Crônica de domingo: Miné e o cirurgião de Poços, por Luis Nassif

O grande complexo de Poços era não ter cirurgião. Cada vez que precisava de um, toca buscar em São João da Boa Vista o dr. João Baptista, único cirurgião da região

Lá pelos idos de 30, Poços de Caldas era um grande centro médico, em tudo o que se relacionasse com águas. Tinha médico especialista em tratamento de água para os olhos, para o nariz e até para a sífilis – este, acho que não vingou, porque o dr. Mário Mourão, o cobra das doenças venéreas da época, tinha fama de aplicar aquelas injeções que, de tão doídas, matavam o doente de remorso, de não ter sido prevenido nas farras com as moças.

A tradição vinha desde os tempos gloriosos do dr. Pedro Sanches de Lemos, o primeiro sábio que estudou as águas de Poços e que -soube outro dia, por uma fonte minha daqueles tempos- era pai do galante Capitão Affonso, tema de coluna recente. A maioria do pessoal da época não sabia disso.

O grande complexo de Poços era não ter cirurgião. Cada vez que precisava de um, toca buscar em São João da Boa Vista o dr. João Baptista, único cirurgião da região.

Sou insuspeito, porque morei em Poços e estudei em São João, mas havia uma rivalidade dos diabos, motivo pelo qual os são-joanenses morriam de rir da necessidade que Poços tinha de se socorrer com o SEU cirurgião. Nem adiantava rebater que os jardins de Poços eram mais bonitos e as termas, as mais faladas.

A grande revanche de Poços surgiu no dia em que uma das moças mais agradáveis da nossa sociedade (como escreviam os jornais da época) foi para fora e voltou casada com um médico, apresentado à sociedade local como cirurgião cujo nome me abstenho de revelar por razões que os senhores hão de entender logo mais. Foi a festa. Poços não dependia mais de São João nem para as cirurgias.

Houve certa ansiedade, um mês ou dois, para que aparecesse alguém que permitisse ao nosso cirurgião mostrar sua arte. Acredito até que tinha muita gente torcendo para ter algum problema menor, perna quebrada, úlcera supurada, essas coisas, para poder se tornar o pioneiro local nas mãos do nosso cirurgião.

Quis o destino que o primeiro paciente fosse Miné, e nem conto quem era Miné. Sabe o sujeito grandão, bonito que nem o diabo, goleiro da Caldense e gerente do Grande Hotel? Outro dia me reuni com senhoras da época, contemporâneas do Miné, para que me falassem dele. No início, achei que uma delas sofria de asma, até descobrir que os chiados eram de suspiros apaixonados, provocados pela mera lembrança do rapagão.

Contaram de dona Maria Junqueira, filha de distinta família local, um dos melhores partidos de Poços, apaixonadíssima pelo Miné. Só depois que romperam que ela resolveu se casar com ninguém menos que o filho de um presidente da República – com o qual foi muito feliz.

Por aí, pode-se avaliar o prestígio do nosso goleiro.

Pois o Miné apresentou um problema de apendicite aguda.
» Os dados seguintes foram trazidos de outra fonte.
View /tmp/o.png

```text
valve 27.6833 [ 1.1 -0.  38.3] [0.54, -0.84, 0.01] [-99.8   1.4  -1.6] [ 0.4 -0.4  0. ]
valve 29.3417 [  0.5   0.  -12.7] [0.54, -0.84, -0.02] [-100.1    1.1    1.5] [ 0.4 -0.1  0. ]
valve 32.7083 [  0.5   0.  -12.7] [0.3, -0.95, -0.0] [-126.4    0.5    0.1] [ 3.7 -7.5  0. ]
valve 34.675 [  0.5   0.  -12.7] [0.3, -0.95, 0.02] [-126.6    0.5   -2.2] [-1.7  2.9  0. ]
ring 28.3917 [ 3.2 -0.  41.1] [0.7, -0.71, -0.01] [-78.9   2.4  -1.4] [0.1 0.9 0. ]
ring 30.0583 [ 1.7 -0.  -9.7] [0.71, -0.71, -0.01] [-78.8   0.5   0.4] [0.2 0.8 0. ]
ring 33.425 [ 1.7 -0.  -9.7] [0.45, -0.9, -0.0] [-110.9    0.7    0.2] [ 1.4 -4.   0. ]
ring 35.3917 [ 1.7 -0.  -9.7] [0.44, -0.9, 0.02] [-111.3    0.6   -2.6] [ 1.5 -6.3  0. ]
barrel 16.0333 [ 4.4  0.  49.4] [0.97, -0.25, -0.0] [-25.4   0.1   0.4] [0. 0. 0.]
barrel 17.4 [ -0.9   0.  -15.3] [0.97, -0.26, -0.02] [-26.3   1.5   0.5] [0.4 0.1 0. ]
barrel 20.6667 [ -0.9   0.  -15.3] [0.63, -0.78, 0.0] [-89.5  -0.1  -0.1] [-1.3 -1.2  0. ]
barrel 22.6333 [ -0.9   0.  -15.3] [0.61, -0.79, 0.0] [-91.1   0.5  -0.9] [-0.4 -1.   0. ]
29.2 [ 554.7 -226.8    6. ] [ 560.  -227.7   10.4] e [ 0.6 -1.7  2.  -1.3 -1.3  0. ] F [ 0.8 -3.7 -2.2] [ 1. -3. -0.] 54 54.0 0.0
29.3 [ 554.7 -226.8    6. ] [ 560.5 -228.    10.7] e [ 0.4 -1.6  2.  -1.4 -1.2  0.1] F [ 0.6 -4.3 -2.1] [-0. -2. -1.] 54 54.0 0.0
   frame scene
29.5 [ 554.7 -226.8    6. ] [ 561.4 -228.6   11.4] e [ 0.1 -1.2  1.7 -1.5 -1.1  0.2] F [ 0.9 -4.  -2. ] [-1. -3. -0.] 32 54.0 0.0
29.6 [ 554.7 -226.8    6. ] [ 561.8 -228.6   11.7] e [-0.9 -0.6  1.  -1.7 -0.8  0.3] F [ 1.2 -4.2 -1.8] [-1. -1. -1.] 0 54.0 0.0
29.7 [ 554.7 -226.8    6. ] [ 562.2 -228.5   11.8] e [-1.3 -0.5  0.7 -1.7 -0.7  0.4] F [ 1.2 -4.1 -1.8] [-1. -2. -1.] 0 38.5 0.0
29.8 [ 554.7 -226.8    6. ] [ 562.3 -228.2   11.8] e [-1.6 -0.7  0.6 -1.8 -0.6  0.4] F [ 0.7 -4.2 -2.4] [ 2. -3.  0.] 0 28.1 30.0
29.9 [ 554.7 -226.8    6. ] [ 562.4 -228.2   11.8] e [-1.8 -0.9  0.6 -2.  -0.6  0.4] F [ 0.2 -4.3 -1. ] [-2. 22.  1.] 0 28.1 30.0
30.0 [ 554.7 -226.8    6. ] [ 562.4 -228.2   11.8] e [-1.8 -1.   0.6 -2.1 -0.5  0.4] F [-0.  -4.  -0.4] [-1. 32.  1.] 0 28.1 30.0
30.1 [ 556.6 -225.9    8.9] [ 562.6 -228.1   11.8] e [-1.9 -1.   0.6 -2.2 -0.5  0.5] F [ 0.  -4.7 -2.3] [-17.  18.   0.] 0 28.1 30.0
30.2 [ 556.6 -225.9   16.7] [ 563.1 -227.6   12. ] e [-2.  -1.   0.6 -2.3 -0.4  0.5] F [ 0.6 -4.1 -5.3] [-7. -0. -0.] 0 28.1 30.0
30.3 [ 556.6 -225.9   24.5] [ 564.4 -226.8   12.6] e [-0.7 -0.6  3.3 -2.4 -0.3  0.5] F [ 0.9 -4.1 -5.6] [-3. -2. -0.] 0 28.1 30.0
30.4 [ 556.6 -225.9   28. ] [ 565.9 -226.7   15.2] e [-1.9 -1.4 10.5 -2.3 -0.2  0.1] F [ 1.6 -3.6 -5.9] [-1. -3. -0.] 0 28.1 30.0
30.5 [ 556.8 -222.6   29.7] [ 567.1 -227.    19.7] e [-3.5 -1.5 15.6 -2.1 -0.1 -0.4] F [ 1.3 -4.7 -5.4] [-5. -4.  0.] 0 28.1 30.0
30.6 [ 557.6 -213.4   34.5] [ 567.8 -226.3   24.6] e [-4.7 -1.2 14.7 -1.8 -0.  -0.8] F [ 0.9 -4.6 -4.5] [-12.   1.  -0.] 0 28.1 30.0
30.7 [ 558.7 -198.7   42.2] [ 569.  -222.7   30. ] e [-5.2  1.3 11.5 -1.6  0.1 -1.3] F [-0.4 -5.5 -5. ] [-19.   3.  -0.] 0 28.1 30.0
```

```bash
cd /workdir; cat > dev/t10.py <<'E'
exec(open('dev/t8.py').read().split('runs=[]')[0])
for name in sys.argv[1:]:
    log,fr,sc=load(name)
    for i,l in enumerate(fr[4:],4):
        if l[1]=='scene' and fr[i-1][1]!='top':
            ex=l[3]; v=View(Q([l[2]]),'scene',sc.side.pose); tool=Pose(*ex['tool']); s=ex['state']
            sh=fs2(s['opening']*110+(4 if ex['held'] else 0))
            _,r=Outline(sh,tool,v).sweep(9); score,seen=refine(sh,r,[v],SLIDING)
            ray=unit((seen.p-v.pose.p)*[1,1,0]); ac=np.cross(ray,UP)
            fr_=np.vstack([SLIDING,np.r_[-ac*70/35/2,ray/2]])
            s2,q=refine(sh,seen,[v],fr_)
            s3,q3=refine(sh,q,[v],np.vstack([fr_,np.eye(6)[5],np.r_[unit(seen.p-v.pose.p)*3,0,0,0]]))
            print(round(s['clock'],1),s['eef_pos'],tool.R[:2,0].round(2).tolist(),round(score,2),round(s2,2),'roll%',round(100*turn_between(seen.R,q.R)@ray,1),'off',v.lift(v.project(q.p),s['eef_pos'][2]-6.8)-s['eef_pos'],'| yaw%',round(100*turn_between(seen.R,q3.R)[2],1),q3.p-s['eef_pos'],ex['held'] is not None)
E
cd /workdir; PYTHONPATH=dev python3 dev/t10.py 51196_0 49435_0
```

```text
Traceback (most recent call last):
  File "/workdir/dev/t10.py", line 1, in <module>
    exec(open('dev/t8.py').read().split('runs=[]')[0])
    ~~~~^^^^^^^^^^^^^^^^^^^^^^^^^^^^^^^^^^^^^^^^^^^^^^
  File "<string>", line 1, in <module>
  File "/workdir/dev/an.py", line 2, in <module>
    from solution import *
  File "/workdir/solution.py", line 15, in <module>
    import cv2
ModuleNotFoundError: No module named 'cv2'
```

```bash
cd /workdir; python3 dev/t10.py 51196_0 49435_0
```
Levaram-no correndo para a Santa Casa de Misericórdia, que ficava, se não me engano, na rua 15 de Novembro, e mandaram chamar o nosso cirurgião, para sua primeira intervenção. A cidade inteira foi atrás, para testemunhar o primeiro feito da moderna medicina local.

Como era muita gente para pouca sala, resolveram fazer a cirurgia em uma sala envidraçada, voltada para a rua. No alto da escada, que dava para a sala, colocaram o locutor da Rádio Cultura, que ficou irradiando a operação para a massa atenta.

“Atenção, entrou o Miné em um carrinho, com um lençol branco por cima. Agora entrou o doutor. Colocou as luvas brancas. Esticou. A enfermeira passou o bisturi. Ele avança sobre Miné, levanta o lençol, corta a barriga, tira umas coisas lá de dentro, dá um talho.”

E Miné ficou manco para o resto da vida. O doutor seccionou um nervo do nosso inesquecível goleiro.

Outro dia, comentei o fato com um amigo meu, parente do doutor. E ele me disse: “Mas meu tio não podia nem ver sangue que desmaiava”. Acho que foi o trauma com o Miné.

Outro dia conto a história do escravo que virou protético, desenvolveu técnicas revolucionárias, conseguiu a libertação dele e a da mulher, mandou dois filhos estudar nos Estados Unidos e se tornou um dos políticos mais influentes de Poços no início do século.